Elric frowned. “So—?”
“Aye. She used me and now she’s off to see if her spouse survived.” Moonglum sighed. “Still, for a few weeks, I have to say, she was happy to have me as his substitute.” He cast a hopeful eye upon one of the acolytes, who moved closer to her colleague. And he sighed again.
“So Xiombarg’s the cause of all this destruction?” Elric wiped other men’s life-stuff from his face.
“We fought hard and well, but we could not have succeeded without her ghastly help.” Nauha stepped closer, “We certainly enjoyed a little sword work of our own.” She noticed that blood was crusting on both her blades and, glancing around her, saw a useful cloak. Bending, she ripped the garment away from its former owner and began to wipe first one sword and then the o
ther.
“Addric Heed?” asked Fernrath, looking about her at the devastation. “Does he live?”
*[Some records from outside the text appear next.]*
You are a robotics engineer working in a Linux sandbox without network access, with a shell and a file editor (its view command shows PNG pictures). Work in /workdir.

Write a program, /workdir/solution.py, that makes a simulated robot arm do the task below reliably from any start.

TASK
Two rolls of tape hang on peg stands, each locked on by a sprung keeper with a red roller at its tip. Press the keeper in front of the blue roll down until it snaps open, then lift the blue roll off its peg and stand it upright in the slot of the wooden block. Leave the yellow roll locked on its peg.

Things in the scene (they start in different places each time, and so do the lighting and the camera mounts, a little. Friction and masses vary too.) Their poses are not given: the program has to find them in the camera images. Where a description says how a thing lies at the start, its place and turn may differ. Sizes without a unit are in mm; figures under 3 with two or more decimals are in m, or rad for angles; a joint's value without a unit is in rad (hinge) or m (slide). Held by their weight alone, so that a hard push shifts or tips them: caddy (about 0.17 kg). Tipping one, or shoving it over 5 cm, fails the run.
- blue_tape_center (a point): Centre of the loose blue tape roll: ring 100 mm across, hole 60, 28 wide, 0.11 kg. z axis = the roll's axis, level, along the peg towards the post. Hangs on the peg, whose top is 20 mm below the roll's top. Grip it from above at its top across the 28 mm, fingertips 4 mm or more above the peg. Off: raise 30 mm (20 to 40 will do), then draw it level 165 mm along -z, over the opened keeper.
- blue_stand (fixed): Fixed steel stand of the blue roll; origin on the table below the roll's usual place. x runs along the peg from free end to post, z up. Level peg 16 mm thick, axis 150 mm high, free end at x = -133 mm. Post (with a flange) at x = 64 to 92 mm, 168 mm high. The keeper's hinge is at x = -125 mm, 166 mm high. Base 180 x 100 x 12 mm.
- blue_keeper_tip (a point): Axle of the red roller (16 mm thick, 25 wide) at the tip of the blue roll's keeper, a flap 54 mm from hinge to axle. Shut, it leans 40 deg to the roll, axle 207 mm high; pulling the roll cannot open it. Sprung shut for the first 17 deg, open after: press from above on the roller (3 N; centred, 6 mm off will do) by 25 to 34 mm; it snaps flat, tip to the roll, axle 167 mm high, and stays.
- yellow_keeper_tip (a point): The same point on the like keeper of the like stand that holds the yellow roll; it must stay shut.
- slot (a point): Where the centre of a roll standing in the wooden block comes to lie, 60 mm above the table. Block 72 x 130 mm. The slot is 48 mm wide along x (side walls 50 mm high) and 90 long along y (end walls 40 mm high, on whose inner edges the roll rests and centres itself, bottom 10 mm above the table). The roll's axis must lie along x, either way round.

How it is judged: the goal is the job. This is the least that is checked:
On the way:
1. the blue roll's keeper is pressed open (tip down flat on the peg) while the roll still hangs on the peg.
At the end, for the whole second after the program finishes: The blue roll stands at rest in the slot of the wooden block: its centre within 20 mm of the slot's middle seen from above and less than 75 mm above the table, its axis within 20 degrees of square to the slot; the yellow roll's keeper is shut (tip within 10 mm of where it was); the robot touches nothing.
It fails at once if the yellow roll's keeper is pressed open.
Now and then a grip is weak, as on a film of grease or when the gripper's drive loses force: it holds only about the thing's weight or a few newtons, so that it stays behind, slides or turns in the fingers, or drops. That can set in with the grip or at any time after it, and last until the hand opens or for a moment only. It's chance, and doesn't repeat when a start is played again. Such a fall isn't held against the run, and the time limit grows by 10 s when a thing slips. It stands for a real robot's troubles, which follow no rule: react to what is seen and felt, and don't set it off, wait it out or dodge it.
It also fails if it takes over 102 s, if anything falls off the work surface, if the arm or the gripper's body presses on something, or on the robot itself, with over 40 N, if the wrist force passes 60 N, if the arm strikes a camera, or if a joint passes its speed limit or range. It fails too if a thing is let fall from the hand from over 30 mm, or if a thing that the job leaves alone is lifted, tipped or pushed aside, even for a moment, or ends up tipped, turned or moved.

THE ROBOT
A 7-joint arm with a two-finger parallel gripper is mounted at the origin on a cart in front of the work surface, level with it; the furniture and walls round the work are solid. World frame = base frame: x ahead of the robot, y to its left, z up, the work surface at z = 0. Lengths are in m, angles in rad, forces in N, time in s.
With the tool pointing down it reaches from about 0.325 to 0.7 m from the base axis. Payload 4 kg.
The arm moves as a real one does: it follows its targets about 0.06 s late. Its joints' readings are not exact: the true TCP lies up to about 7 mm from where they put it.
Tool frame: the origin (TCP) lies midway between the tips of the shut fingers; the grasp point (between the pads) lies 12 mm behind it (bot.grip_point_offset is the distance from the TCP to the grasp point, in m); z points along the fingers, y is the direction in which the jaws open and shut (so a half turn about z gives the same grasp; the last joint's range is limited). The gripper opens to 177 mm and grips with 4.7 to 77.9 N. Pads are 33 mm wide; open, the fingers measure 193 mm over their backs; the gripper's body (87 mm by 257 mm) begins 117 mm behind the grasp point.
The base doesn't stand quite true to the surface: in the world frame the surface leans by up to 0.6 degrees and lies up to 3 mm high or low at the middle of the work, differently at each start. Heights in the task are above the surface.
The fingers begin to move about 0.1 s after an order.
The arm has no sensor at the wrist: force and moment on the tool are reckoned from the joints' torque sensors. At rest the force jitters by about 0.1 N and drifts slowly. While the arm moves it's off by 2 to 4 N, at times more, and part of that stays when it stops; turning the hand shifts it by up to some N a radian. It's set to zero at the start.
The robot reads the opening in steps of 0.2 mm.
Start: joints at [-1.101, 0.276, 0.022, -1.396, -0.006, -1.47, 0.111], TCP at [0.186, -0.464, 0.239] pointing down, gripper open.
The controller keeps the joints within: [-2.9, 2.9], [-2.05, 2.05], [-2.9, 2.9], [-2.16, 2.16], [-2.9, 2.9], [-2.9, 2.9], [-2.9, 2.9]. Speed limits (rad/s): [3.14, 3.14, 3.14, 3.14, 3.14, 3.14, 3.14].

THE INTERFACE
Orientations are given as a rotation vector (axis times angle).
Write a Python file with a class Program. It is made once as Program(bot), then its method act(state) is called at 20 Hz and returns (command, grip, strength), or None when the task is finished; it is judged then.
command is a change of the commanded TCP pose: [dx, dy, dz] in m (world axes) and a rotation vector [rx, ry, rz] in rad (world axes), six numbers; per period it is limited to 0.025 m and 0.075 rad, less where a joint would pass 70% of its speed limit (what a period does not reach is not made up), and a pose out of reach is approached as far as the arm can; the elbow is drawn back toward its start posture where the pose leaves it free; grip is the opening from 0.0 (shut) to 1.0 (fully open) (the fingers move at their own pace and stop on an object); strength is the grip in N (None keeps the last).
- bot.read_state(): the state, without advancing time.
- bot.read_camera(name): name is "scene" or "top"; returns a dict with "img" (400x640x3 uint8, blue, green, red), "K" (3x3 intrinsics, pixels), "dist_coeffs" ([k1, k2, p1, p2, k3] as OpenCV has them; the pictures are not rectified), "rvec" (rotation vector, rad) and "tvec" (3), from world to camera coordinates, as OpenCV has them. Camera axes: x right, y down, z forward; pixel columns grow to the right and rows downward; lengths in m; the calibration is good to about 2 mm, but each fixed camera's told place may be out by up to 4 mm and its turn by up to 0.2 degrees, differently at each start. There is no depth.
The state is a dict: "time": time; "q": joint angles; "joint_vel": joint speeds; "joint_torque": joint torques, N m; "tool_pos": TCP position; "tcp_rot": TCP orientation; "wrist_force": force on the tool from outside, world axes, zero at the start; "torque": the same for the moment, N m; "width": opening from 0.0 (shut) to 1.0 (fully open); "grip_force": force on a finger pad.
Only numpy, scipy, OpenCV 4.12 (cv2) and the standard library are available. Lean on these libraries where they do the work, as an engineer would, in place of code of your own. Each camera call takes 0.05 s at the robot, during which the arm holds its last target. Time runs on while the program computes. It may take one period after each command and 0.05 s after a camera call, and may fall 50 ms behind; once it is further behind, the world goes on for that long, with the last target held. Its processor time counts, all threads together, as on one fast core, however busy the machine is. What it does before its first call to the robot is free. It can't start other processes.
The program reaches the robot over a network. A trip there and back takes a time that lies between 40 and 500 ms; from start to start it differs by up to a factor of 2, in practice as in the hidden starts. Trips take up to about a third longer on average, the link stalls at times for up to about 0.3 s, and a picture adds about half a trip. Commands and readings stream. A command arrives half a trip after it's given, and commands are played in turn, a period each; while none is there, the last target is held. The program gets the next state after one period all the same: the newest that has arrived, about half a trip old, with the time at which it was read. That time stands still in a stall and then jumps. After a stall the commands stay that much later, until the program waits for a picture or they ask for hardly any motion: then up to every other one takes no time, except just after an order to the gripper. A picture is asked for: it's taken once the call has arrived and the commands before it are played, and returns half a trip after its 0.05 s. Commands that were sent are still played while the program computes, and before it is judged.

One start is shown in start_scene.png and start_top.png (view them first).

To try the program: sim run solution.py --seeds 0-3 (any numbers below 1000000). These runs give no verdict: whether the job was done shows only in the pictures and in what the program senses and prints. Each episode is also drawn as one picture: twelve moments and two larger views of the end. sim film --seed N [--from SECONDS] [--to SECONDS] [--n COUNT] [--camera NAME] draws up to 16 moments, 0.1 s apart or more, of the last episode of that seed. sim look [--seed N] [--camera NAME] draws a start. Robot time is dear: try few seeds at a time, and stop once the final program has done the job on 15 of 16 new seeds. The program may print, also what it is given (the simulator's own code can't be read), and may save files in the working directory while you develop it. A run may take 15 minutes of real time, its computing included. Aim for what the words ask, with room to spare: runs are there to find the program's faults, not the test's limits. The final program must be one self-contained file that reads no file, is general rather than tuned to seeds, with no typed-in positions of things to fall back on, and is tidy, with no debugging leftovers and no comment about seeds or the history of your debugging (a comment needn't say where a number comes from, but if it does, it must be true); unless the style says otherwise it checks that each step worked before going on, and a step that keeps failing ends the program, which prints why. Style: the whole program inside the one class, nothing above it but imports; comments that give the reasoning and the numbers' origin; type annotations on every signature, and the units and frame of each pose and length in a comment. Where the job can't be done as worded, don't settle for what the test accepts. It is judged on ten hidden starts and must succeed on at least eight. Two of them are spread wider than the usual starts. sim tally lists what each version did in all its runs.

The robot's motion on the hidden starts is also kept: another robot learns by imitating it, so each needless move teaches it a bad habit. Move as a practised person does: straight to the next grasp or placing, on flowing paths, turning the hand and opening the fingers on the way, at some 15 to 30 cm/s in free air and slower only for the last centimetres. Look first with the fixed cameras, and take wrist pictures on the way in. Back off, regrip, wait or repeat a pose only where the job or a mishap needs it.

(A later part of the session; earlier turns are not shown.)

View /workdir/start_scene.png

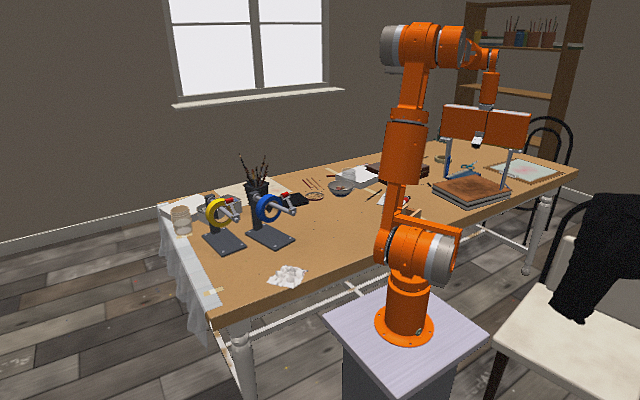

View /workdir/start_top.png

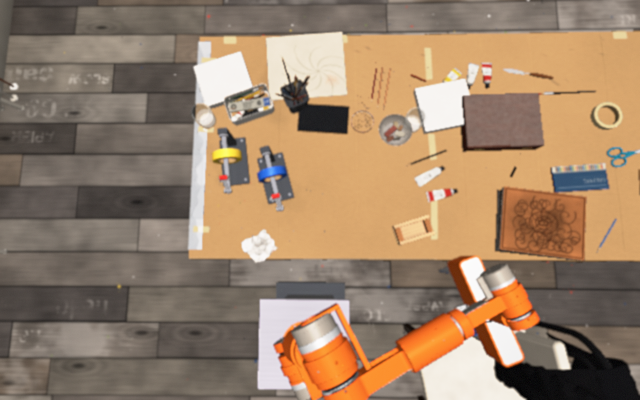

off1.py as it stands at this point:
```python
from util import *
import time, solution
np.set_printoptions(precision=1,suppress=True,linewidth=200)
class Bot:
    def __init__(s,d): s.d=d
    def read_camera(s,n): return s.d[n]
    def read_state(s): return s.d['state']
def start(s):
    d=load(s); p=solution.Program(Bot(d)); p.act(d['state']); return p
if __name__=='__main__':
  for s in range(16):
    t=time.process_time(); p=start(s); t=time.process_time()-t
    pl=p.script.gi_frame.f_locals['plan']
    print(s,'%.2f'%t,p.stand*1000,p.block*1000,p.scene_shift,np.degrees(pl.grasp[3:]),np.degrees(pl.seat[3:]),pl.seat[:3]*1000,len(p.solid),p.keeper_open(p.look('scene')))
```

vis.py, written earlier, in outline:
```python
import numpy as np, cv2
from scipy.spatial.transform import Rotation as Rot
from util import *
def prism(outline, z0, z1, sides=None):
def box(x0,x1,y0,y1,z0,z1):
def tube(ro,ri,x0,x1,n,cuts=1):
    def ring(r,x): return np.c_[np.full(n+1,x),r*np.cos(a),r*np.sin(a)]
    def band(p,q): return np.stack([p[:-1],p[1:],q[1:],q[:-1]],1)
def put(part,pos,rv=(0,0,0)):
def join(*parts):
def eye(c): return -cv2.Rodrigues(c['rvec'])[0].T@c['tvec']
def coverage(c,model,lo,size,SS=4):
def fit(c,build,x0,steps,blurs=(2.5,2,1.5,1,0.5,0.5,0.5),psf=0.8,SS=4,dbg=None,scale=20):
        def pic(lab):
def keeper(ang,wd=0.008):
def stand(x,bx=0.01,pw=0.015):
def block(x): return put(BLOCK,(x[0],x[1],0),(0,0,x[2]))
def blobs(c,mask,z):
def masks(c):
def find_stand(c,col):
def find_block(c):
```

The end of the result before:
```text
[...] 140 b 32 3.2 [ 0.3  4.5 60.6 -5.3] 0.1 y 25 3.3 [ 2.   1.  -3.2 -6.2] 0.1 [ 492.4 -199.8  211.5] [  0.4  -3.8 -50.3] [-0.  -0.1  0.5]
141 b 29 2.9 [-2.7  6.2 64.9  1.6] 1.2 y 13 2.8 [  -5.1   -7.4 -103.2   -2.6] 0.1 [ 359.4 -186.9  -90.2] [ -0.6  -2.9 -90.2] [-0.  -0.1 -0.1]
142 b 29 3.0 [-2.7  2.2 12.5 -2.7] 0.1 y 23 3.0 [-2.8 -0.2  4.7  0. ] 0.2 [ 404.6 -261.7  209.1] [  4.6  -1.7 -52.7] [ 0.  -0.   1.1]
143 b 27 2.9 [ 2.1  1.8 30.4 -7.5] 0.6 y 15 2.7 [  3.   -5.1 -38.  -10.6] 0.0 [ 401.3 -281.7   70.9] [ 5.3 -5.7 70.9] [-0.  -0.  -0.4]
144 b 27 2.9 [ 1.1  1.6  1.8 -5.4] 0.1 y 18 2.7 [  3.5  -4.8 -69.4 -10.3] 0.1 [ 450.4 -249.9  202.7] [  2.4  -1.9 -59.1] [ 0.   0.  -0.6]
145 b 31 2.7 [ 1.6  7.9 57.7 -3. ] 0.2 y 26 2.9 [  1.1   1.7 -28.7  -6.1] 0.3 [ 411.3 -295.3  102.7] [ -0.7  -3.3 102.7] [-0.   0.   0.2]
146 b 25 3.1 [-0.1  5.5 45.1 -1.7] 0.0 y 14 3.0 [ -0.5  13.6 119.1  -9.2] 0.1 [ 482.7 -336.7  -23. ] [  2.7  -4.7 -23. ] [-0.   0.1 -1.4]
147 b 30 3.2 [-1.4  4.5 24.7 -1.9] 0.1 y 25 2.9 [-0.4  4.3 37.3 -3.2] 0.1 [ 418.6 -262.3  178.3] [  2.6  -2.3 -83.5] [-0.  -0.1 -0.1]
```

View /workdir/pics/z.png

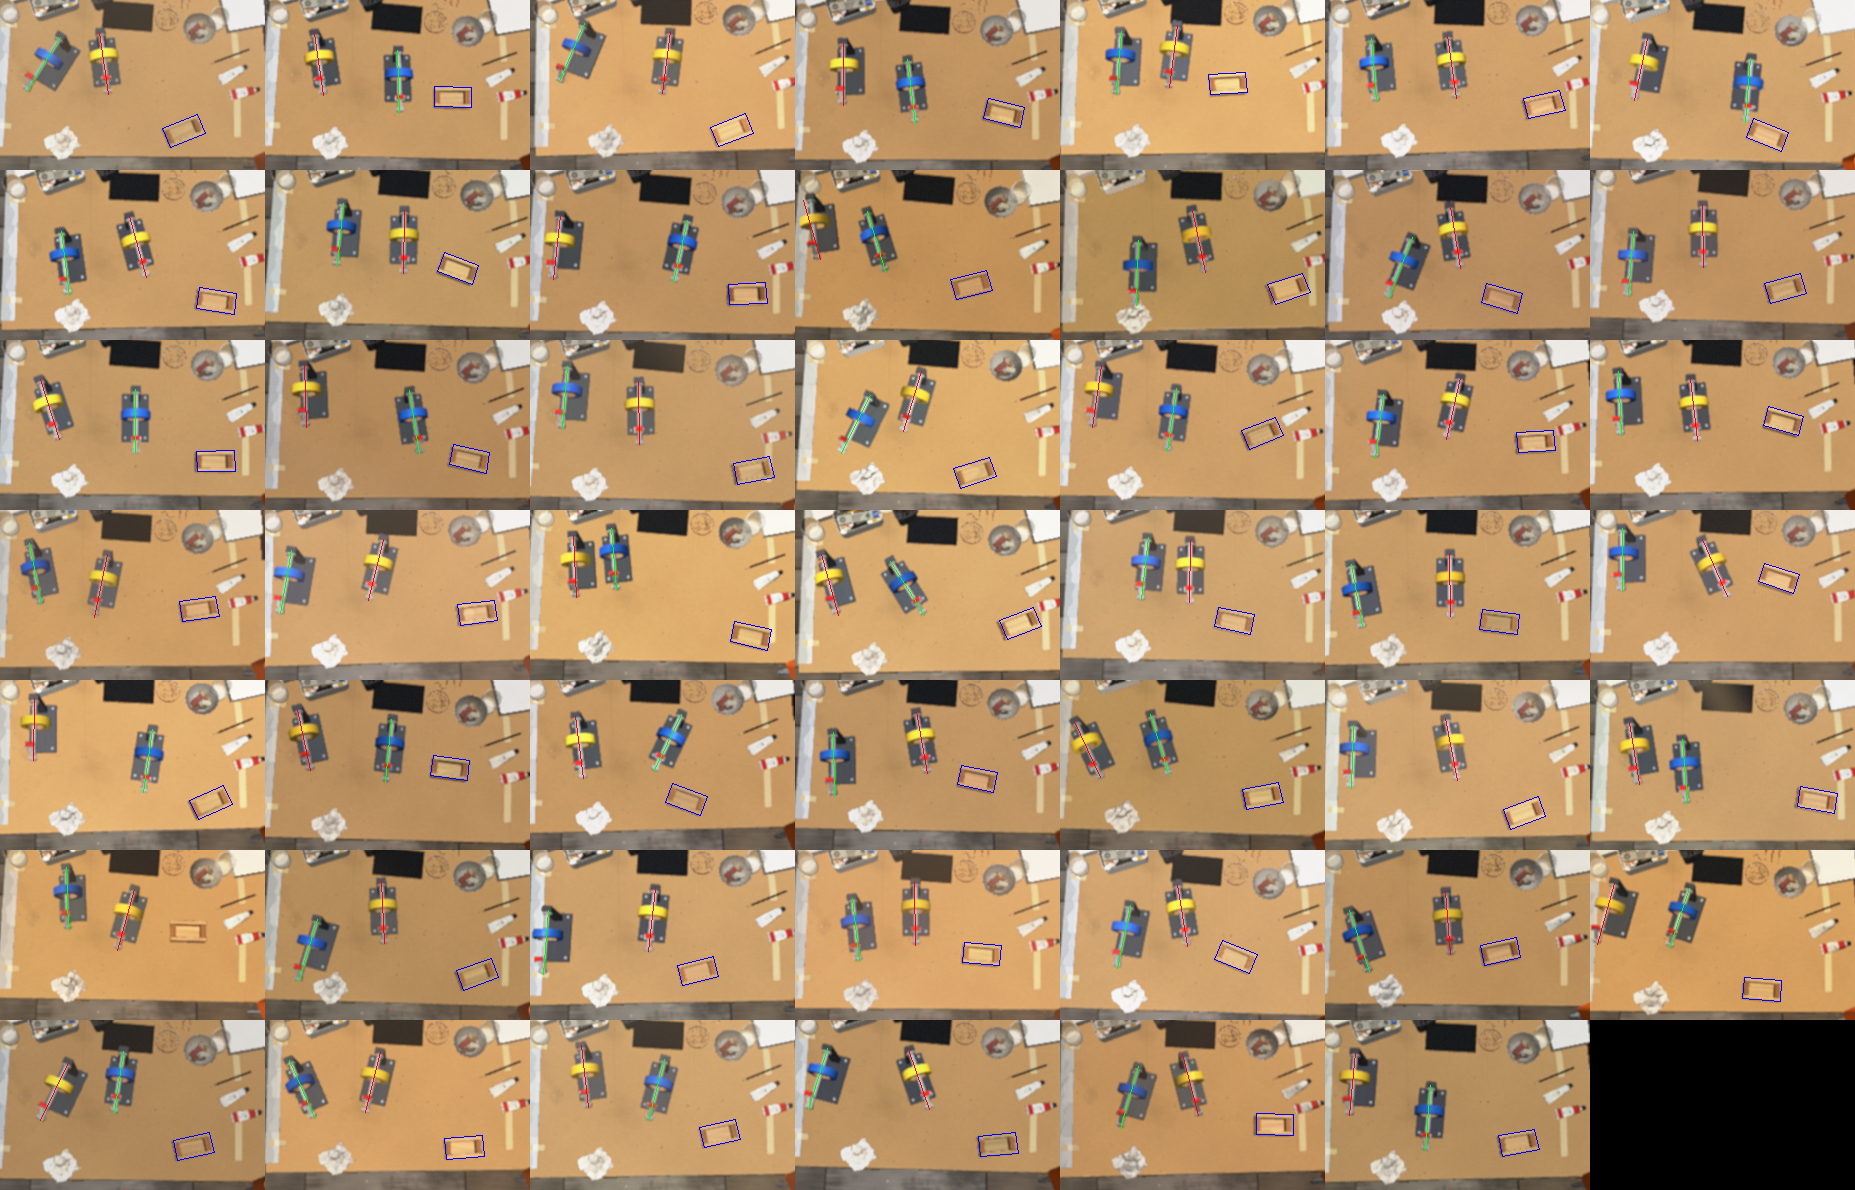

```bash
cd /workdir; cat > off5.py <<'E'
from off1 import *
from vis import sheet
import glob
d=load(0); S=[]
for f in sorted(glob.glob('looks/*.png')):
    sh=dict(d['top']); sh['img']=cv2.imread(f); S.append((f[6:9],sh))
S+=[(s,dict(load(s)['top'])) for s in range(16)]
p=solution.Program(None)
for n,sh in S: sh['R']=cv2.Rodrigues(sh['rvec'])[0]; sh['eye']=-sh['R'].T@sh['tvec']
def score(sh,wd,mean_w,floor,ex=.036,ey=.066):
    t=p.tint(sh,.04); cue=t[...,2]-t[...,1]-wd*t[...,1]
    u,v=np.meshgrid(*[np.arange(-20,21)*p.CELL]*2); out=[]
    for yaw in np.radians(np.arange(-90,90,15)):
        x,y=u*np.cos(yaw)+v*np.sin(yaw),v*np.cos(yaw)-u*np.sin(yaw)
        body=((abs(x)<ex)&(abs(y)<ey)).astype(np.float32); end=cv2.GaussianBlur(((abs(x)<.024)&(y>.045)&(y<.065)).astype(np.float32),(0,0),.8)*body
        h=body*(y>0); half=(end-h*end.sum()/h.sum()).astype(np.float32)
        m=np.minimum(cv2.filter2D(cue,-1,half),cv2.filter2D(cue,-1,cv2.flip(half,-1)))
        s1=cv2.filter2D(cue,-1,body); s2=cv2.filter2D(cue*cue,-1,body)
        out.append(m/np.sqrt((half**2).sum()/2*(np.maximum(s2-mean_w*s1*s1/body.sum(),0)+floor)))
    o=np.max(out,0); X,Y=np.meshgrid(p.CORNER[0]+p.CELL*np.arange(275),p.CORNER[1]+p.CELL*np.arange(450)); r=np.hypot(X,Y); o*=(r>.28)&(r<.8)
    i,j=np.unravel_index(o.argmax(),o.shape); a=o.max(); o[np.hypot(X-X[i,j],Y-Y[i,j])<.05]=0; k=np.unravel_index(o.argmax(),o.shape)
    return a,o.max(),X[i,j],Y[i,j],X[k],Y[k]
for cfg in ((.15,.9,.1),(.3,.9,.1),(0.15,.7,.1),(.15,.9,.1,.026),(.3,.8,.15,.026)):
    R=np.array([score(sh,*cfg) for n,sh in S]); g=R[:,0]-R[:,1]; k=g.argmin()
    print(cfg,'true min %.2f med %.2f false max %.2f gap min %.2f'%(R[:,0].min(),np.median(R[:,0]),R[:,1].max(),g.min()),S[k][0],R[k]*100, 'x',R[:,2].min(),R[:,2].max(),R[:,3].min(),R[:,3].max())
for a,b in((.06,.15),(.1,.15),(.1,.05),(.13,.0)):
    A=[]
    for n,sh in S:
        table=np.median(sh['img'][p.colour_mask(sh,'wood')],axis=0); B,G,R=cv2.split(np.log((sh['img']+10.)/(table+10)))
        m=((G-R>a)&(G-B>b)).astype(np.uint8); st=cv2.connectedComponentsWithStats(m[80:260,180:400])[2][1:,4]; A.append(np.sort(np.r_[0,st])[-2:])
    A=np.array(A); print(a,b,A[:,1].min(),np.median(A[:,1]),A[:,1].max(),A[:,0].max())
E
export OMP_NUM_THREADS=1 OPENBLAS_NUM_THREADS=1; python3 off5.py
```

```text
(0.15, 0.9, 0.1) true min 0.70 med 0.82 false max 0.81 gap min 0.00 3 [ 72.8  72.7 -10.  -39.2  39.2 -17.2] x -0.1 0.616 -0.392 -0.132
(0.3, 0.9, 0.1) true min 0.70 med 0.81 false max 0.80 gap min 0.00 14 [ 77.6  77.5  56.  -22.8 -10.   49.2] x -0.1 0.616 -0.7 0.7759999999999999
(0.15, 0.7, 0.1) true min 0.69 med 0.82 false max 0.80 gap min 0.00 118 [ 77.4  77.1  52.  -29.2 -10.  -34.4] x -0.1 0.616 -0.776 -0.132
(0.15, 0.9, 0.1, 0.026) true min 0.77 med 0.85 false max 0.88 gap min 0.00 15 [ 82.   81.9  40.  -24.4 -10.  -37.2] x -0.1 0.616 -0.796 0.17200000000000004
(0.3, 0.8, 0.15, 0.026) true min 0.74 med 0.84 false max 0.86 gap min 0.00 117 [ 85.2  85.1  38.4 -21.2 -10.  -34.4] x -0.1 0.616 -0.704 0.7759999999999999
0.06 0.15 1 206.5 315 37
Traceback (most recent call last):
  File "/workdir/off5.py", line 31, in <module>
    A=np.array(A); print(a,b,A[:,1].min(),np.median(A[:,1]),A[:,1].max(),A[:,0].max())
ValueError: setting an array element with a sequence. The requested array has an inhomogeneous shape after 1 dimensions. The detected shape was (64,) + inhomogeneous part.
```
“After a fashion,” said the Princess of Uyt. “Knowing your relationship, I begged him spared. But I was almost too late. Xiombarg—”
“Where is he?”
Nauha frowned, thinking. “Two floors below and…” She shook her head. “Two to the left. His banners and his horse are there. He barely lives, however. Xiombarg was eating him.”
Lady Fernrath was already running from the hall seeking the downward staircase and calling her father’s and her brother’s names.
“There has been a feasting here today.” From curiosity, Elric followed her, the others coming in his wake. “Was this Xiombarg’s only payment?” He indicated the mounded dead.
Nauha laughed. “I think not. I recruited the priestesses when it became clear the supernatural was involved. Moonglum and the girl came up from the town, ready to defend you, but Fernrath had already—already transformed herself. And carried you off.”
“You knew where we went?” He moved down a staircase covered in corpses. “How so?”
“We were in time to see you leave. Cita Tine knew of the White Fort and how to get there.”
“But you arrived so swiftly!”
“Xiombarg was enlisted for that, too. The priestesses summoned their goddess and she transported us here.”
“Yet no sacrifice was made?”
“Oh, she feasted very well. And there was some trinket at Fernrath’s house, which Xiombarg valued. All she did, she did for that.”
They came upon Fernrath then, amongst all the blood and dismembered bodies, amber-coloured armour discarded like the remains of shrimp sucked clean of their shells. She crouched on the marble floor, her shoulders shaking in grief. In her arms, she held something ragged and red. Elric saw that it was all that was left of a man. Addric Heed, proud pirate prince and dealer in slaves lay there, taking great gasps, his lifeblood bubbling from his chest. Little was left of his face. His legs and an arm were missing. One side of him looked as if it had been gnawed upon. Xiombarg had been interrupted in her feasting. He tried to speak, but failed.